In many glomerular diseases, interleukin-6 (IL-6) has been shown to be an important mediator of glomerular inflammation [5]. IL-6 is mainly produced by leukocytes but is also synthesized and secreted from mesangial cells in response to angiotensin II and from podocytes after lipopolysaccharide stimulation [6]. Signal transducer and activator of transcription 3 (STAT3) is the major downstream effector of the IL-6 family signaling pathway. Recently, deletion of STAT3 from podocytes was reported to have beneficial effects in an animal model of nephrotoxic serum nephritis [7]. Although many experimental data have suggested a role for IL-6 in inflammation of mesangial cells and tubule cells, few studies have focused on IL-6 signaling in glomerular podocytes in vivo. Recently, Nagayama et al [8] reported that podocytes express glycoprotein 130 (gp130), the most common signal-transducing receptor subunit of the IL-6 family of cytokines. gp130 mediates signaling mainly through the Janus kinase (JAK)/STAT3 pathway, although it also mediates signaling through the mitogen-activated protein kinase and phosphoinositide 3-kinase pathways. Nagayama et al found that podocyte IL-6 signaling, including downstream STAT3 phosphorylation, was activated after systemic IL-6 administration or lipopolysaccharide injection in mice. However, the role of IL-6 signaling in podocyte hypertrophy was not investigated.

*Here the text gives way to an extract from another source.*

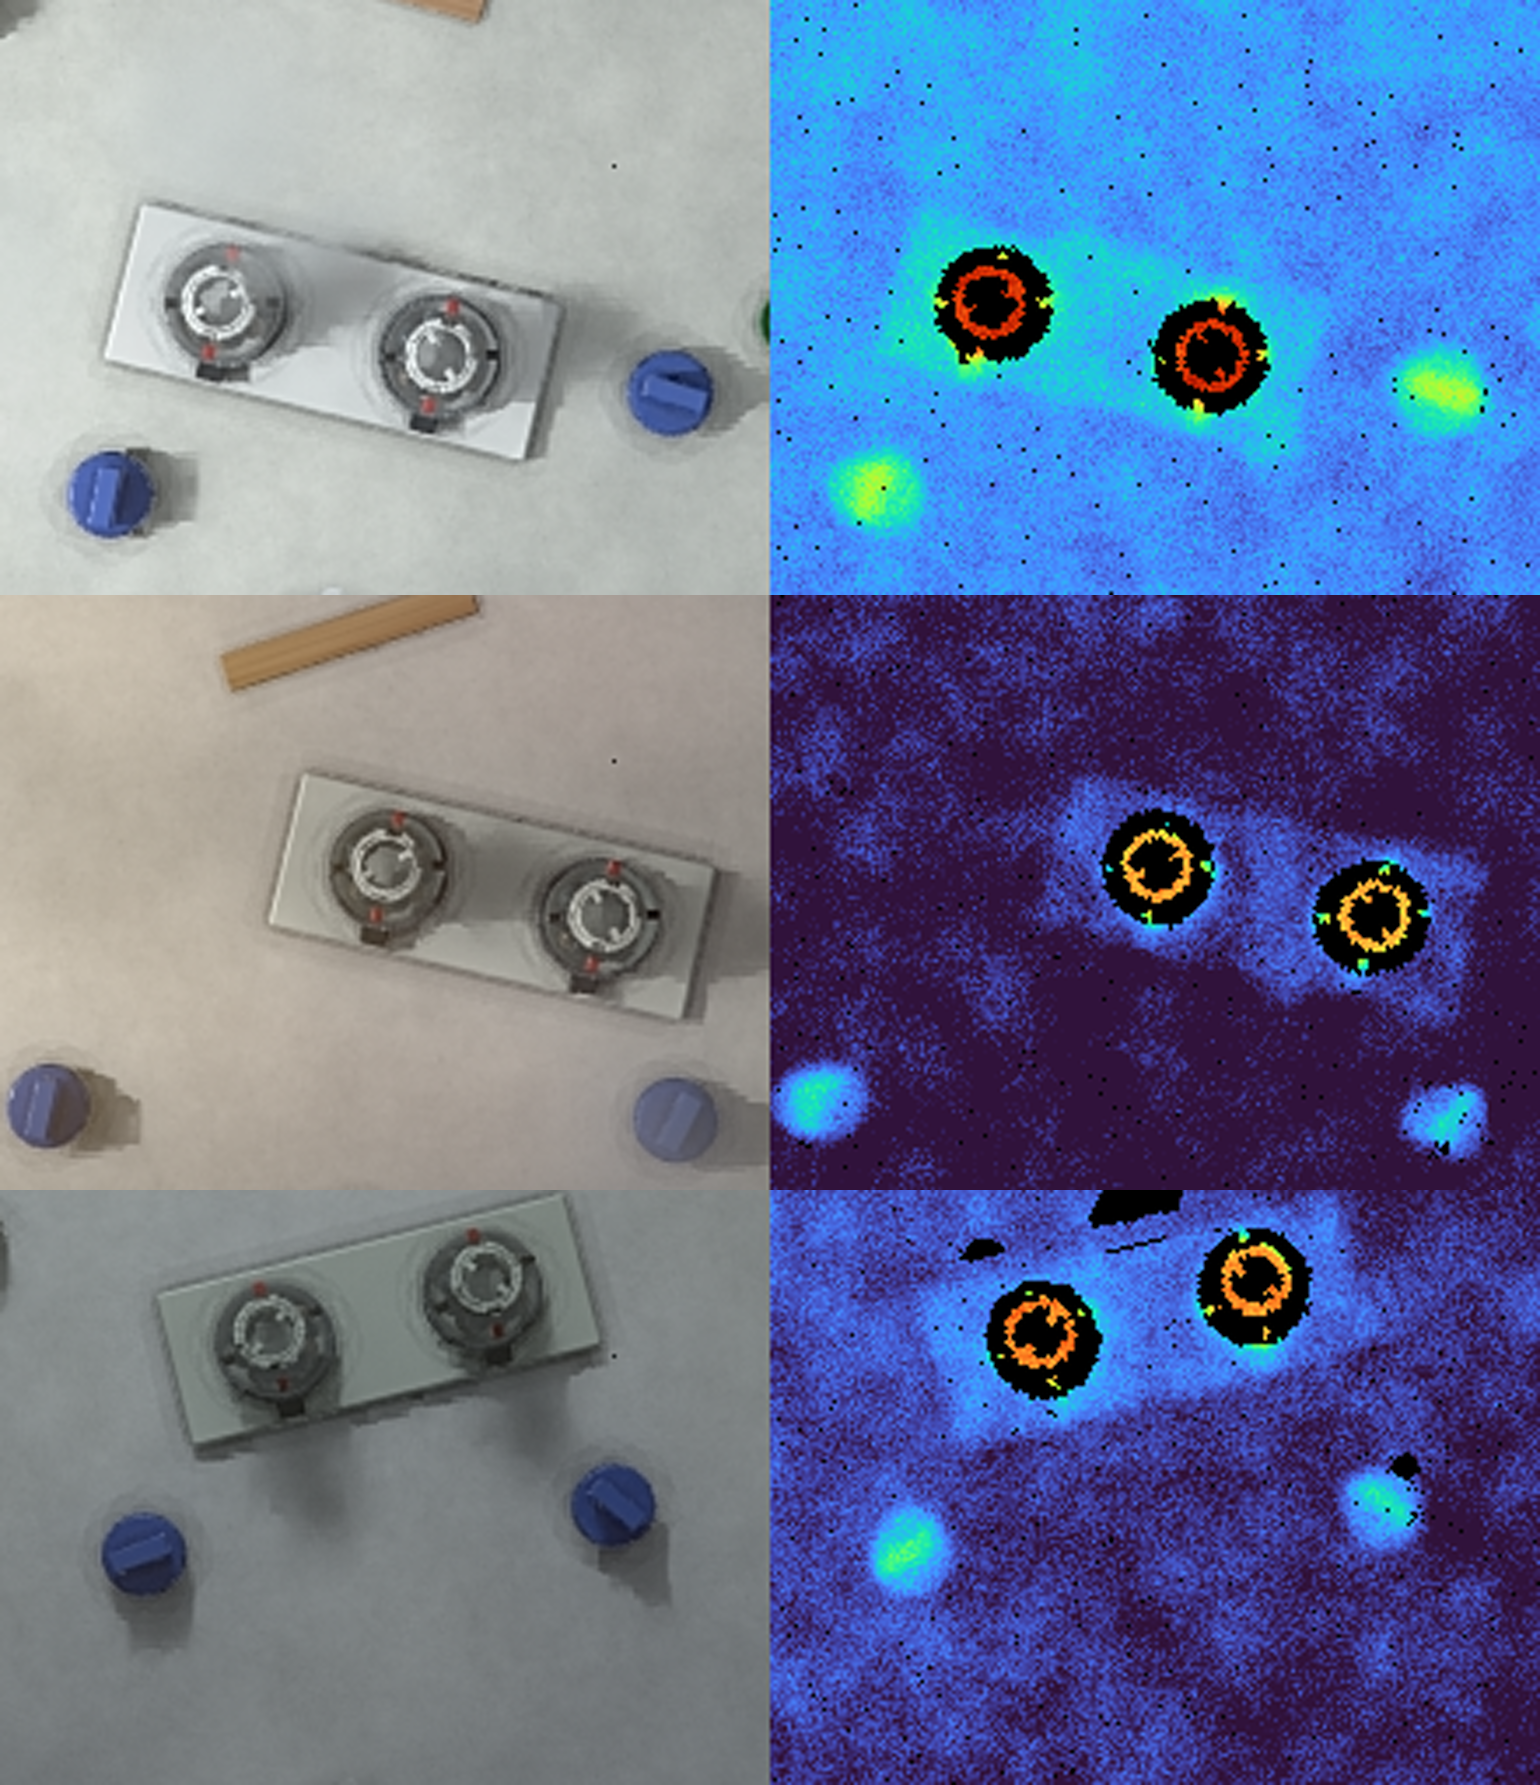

Because podocyte alterations and dysfunction play pivotal roles in the initiation and progression of diabetic kidney disease, it is important to understand the signaling abnormalities that lead to podocyte hypertrophy. In this issue of Kidney Research and Clinical Practice, Jo et al [9] report that the IL-6 level was significantly increased in the media and lysates of podocytes cultured in the presence of high glucose. In addition, Jo et al observed that STAT3 was activated by high-glucose stimulation and IL-6 administration, whereas this effect was attenuated by anti-IL-6 neutralizing antibodies. Immunoprecipitation analysis revealed increased phospho-JAK2 recruitment to gp130 when cells were stimulated with high glucose and IL-6, whereas the addition of anti-IL-6 neutralizing antibodies abrogated these changes. Furthermore, Jo et al found that podocyte hypertrophy was significantly increased after stimulation with high glucose and IL-6, whereas it was diminished by the addition of anti-IL-6 neutralizing antibodies. Based on these findings, Jo et al conclude that IL-6 plays a prominent role in the local activation of JAK2/STAT3 in podocyte hypertrophy under diabetic conditions. It is worth bearing in mind that this study was performed entirely in vitro and that the IL-6 signaling pathway was examined at only 1 time point instead of investigating serial changes of IL-6 signaling after high-glucose stimulation. Further in vivo studies are needed to validate the findings of this in vitro study, specifically ones that focus on the role of IL-6/JAK2/STAT3 signaling in podocyte hypertrophy. Identification of the mechanism of podocyte hypertrophy will potentially lead to the development of new therapeutic targets for diabetic kidney disease.
Conflicts of interest
The author has no conflicts of interest to declare.